Митя говорил быстро, взахлеб, и тащил доктора назад, к школе. Щеки и уши пылали, зеленые глаза сверкали из-под заиндевевших ресниц. Он улыбался во весь рот, но сквозь преувеличенную веселость проглядывало жуткое нервное напряжение.
Кладовщик оказался на месте и лишь слегка поворчал, открывая маленькую комнату возле физкультурного зала, где хранилось спортивное снаряжение.
– Ах да, чуть не забыл! – воскликнул Митя, когда они уже переоделись и шнуровали лыжные ботинки.
Он вскочил, бросился к вешалке, по дороге наступил на шнурок и едва не грохнулся. Из внутреннего кармана своего новенького кожаного пальто он извлек небольшой сверток.
– Конечно, глупо, но ничего лучше я не нашел. Все сувениры со свастикой, знаете, там даже на коробках с лезвиями и на зубном порошке свастика, – говорил он, пока доктор разворачивал бумагу.
Это был маленький берлинский плюшевый медведь, темно-коричневый, толстолапый, с умной сердитой мордой.
– Ну, не кружку же пивную вам дарить, не открытки с видами, – продолжал бормотать Митя, – а он вроде симпатичный. Медведь – символ Берлина. У него ошейник был со свастикой, я снял нафиг.
– Что ты оправдываешься? Мог вообще ничего не привозить. – Доктор понюхал игрушку. – Спасибо, вот подарок так подарок, детством моим пахнет…
На лыжах Карл Рихардович катался неплохо. Он часто проводил занятия на природе. С апреля по октябрь устраивал для немецкой группы нечто вроде берлинских пикников в лесу, на берегу маленького чистого пруда. Зимой отправлялся со своими курсантами на лыжные прогулки.
Как только выехали к опушке, Митя остановился, снял варежки, набрал в руки снег и протер лицо.
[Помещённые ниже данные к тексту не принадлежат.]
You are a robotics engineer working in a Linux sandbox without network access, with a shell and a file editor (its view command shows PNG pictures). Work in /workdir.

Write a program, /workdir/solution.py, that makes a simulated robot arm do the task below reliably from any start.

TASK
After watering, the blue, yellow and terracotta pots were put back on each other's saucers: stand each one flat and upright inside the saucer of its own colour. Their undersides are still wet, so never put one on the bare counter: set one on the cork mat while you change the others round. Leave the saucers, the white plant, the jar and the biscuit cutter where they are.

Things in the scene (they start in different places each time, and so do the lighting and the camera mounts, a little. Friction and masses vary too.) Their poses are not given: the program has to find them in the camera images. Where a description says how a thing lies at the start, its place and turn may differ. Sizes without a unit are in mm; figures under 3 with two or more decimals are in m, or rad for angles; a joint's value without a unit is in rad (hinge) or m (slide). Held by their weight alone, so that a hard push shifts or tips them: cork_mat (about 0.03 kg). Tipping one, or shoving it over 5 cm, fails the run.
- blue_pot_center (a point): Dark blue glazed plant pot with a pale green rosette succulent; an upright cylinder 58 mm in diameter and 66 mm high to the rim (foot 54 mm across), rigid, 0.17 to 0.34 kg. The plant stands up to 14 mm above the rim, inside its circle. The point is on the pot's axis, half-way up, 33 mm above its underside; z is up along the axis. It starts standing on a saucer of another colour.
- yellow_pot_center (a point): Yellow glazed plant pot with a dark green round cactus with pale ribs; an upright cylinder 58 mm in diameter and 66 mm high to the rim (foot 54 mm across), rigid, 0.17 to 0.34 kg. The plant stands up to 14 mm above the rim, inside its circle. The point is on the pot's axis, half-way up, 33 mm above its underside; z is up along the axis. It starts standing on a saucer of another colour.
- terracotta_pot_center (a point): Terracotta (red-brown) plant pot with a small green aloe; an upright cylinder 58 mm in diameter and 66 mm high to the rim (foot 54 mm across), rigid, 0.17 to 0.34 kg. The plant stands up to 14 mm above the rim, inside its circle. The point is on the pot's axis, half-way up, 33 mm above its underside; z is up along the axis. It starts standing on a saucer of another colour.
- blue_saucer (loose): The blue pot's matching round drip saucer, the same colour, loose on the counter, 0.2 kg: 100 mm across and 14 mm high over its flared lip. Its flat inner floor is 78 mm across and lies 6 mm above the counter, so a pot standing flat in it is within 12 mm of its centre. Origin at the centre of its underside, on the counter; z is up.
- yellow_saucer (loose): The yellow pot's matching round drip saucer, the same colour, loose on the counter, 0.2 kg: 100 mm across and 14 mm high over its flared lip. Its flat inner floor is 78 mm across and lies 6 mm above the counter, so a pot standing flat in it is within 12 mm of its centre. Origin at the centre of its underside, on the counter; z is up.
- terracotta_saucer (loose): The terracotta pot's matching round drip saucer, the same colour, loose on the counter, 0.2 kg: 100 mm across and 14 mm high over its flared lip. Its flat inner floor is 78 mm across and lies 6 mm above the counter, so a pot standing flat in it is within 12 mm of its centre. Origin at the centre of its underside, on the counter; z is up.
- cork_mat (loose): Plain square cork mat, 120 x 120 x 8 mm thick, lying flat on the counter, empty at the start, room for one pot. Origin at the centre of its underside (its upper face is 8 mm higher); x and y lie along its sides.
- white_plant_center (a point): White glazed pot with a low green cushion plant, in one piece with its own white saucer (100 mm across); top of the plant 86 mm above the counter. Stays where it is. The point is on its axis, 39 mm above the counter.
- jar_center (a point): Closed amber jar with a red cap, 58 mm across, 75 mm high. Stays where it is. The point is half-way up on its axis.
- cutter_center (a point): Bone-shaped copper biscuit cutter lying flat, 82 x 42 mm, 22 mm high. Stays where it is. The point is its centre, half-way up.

– Ну вот, теперь можно жить дальше.
– Устал?
– Не то слово. Противно. Лебезим перед ними, откупаемся поставками, а в итоге они на нас нападут.
– Почему ты так думаешь?
– Не думаю. Чувствую. Ненавидят они нас. С улыбочкой, с любезным подходцем, дружба-фройдшафт, но все равно мы для них недочеловеки.
– Для Гитлера все недочеловеки.
– Не-ет, – задумчиво протянул Митя, – британцев он уважает. Строго по теории. Арийцы.
– Но пока он с ними воюет, при всем к ним уважении, ему сотрудничать с нами выгодно, – возразил Карл Рихардович и тут же подумал, как странно из его уст звучит это «они» и «мы».
– Выгодно, – кивнул Митя, – даже слишком. Наглеют с каждым днем, они-то со своими поставками запаздывают, а мы свои увеличиваем, все точненько в срок. Золота семь тонн, это же охренеть, собственными руками, сто ящиков золотых слитков доставил, битте, господа фашисты, кушайте на здоровье. Последним гадом себя чувствую. Действовал согласно приказу, а кажется, будто из родного дома золото это украл и врагу отдал.
Карл Рихардович резко остановился, воткнул палки в снег.
– Все, Митя, ты ничего не говорил, я ничего не слышал. Давай сменим тему.
Ответом был внезапный судорожный детский всхлип. Лейтенант Родионов шмыгал покрасневшим носом. В глазах стояли дрожащие лужицы слез.
Доктор протянул ему платок. Митя шумно высморкался, произнес по-немецки:
– Спасибо. Это от мороза… – он сморщился и заговорил по-русски: – Не могу я больше. Там было тошно, вернулся, а тут… Фуражка в отделе на вешалке висит вторую неделю, никто тронуть не решается.
– Какая фуражка?
– Кирпетпо. – Митя ударил палкой по еловой ветке так сильно, что сбитый снег взвился маленькой вьюгой. – Вызвали к руководству, и все, исчез. Ладно, ежовскую сволоту вычищают, отлично, туда и дорога. Но Кирпетпо при чем? Честнейший человек, специалист бесценный, шифры японские, английские, немецкие как орешки щелкал.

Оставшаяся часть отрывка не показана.